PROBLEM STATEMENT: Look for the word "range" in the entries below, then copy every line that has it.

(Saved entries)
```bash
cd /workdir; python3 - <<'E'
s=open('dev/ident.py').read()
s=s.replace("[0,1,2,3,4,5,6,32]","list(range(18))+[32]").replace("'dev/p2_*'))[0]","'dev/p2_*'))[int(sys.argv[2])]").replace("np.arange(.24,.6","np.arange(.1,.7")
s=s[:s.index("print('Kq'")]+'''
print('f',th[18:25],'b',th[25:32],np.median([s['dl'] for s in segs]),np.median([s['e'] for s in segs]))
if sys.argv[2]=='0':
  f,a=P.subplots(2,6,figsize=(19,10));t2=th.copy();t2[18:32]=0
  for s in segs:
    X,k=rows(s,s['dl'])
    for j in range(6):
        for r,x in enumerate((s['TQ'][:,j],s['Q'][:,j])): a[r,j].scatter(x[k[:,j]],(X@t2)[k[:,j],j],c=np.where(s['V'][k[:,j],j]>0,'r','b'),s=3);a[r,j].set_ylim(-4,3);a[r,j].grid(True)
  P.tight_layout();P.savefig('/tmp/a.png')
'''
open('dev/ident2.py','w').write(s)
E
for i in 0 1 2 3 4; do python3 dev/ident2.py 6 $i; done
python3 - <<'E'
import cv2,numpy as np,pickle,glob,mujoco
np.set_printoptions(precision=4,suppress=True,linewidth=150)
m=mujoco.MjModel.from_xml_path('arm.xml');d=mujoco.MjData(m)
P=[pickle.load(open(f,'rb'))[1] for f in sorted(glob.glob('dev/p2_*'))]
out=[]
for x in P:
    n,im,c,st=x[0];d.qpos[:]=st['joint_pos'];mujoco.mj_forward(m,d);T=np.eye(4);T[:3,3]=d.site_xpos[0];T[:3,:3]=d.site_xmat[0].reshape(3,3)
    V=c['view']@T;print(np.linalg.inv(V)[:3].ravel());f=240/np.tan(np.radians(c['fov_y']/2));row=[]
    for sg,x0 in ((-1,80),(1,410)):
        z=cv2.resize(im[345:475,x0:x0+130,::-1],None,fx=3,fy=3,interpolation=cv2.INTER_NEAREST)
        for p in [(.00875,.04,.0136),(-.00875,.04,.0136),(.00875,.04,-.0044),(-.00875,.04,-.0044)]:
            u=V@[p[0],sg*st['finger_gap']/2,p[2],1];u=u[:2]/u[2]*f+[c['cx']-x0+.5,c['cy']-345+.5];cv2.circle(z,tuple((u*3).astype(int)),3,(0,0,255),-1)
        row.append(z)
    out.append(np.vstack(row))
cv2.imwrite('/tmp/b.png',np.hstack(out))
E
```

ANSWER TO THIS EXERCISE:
s=s.replace("[0,1,2,3,4,5,6,32]","list(range(18))+[32]").replace("'dev/p2_*'))[0]","'dev/p2_*'))[int(sys.argv[2])]").replace("np.arange(.24,.6","np.arange(.1,.7")
    for j in range(6):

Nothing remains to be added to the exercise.